I don’t believe the accusations against Remy and anyone who knows him wouldn’t either. He was always willing to go out of his way for people, from getting soaked helping staff put up a tent after a rainstorm threatened to torpedo a party in the Hamptons, to lying down on the filthy sidewalk to retrieve a stranger’s purse that had fallen through a grate. I will never forget sneaking out of the Central Park Conservatory’s luncheon to walk through the park with him. That’s the Edmund I choose to remember.
Maybe I’m a bad person, but I’m glad he’s dead. I wish he’d died before he could have taken the life of an innocent girl with him. It’s disgusting that anyone would defend him, no less “choose to remember” him as anything but what he was—a sociopath.
Charlie heard her sister put something in the sink and knew she had only a few more moments before she was going to have to talk to Posey. But there was one more thing she wanted to do. She put the name Lionel Salt into Google, something she hadn’t done in years.
There was a profile on his estate in West Springfield, apparently bought for $8.9 million in 2001, along with some links to his name associated with ongoing legal cases. As soon as she saw a photograph of the house, Charlie’s palms started to sweat.
It looked just like the palace she remembered.
14
A SWARM OF BLACK FLIES
Posey was slurping up ramen doctored with a ton of chili garlic sauce when Charlie emerged from the bedroom.
Dressed in leggings and an oversized shirt, Posey had pulled her brown hair into a single braid. Normal, except she was also wearing eyeliner, lip gloss, and calf-high zip-up boots. She was planning on going somewhere. Charlie just hoped it wasn’t a lab.
“Okay, so you wanted to talk to me without Vince around,” Charlie said, forcing herself to concentrate on this conversation and not everything she’d learned. “What for?”
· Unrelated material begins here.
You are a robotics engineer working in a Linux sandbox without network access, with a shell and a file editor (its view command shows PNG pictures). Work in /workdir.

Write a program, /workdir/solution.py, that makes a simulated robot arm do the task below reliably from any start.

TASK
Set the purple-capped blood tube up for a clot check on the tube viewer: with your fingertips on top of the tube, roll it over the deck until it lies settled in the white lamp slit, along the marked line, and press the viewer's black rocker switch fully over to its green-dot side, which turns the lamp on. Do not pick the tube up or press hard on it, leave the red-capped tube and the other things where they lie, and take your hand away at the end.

Posey poked at her bowl. “You’re not going to tell me why you trashed your bedroom?”
Maybe she should get a tarot reading, like saps everywhere. Maybe she needed to hear someone else say it: He’s no good. “You go ahead with your thing first.”
“Fine. So last night, I was talking to this guy…”
Charlie abruptly wished she’d said a lot less the night before. “You told me you wouldn’t.”
“I stopped arguing with you,” Posey said. “I never actually agreed to do what you said.”
With one stupid phone call, Charlie had almost gotten herself killed. What would happen if Salt somehow heard Posey’s story and linked it to Hermes?
“I was careful,” Posey insisted.
“Take it down. Whatever you put out there—take it down.” Charlie looked around for Posey’s laptop as though she could toss it into Nashawannuck Pond and somehow that would remove what she’d posted from the internet.
“It wasn’t online,” Posey insisted. “It was an encrypted chat that deletes everything after it’s read.”
Charlie sat down at the table. Her head was throbbing. The events of the last twenty-four hours were too much. She wanted to curl up in a dark hole and maybe engage in some screaming therapy.
“Forget about all that for a minute,” Posey said. “Because that’s not the part I want to talk to you about.”
“Fuck,” Charlie said, lacking any more coherent response.
“There’s a graduate student over at UMass. Madurai Malhar Iyer. He’s been working on a doctoral dissertation on quickening shadows. The guy who told me about him had been trying to get Malhar to talk to him for ages, but Malhar kept blowing him off.”
Charlie had a feeling she knew what was coming next, and that she was going to hate it.
“I knew you weren’t going to agree to meet him, so I wrote to him and said all that stuff that happened to you happened to me. Only…”
Charlie stared at her unhelpfully.
“Only I can’t go alone,” Posey finished.
“Why not?”
“Because it didn’t happen to me,” Posey said, as though that should be obvious.
Charlie stuck a fork into her sister’s ramen and let the hot chili sear her mouth as she ate it. “That sounds like a big problem for you.”
“I told him we could meet him at the UMass library tonight to talk,” Posey finished, voice lilting up in the manner of someone who wants to ask something without asking it. “Tonight.”
“No—no,” Charlie said, holding up her hands. “No way am I going. That’s not happening.”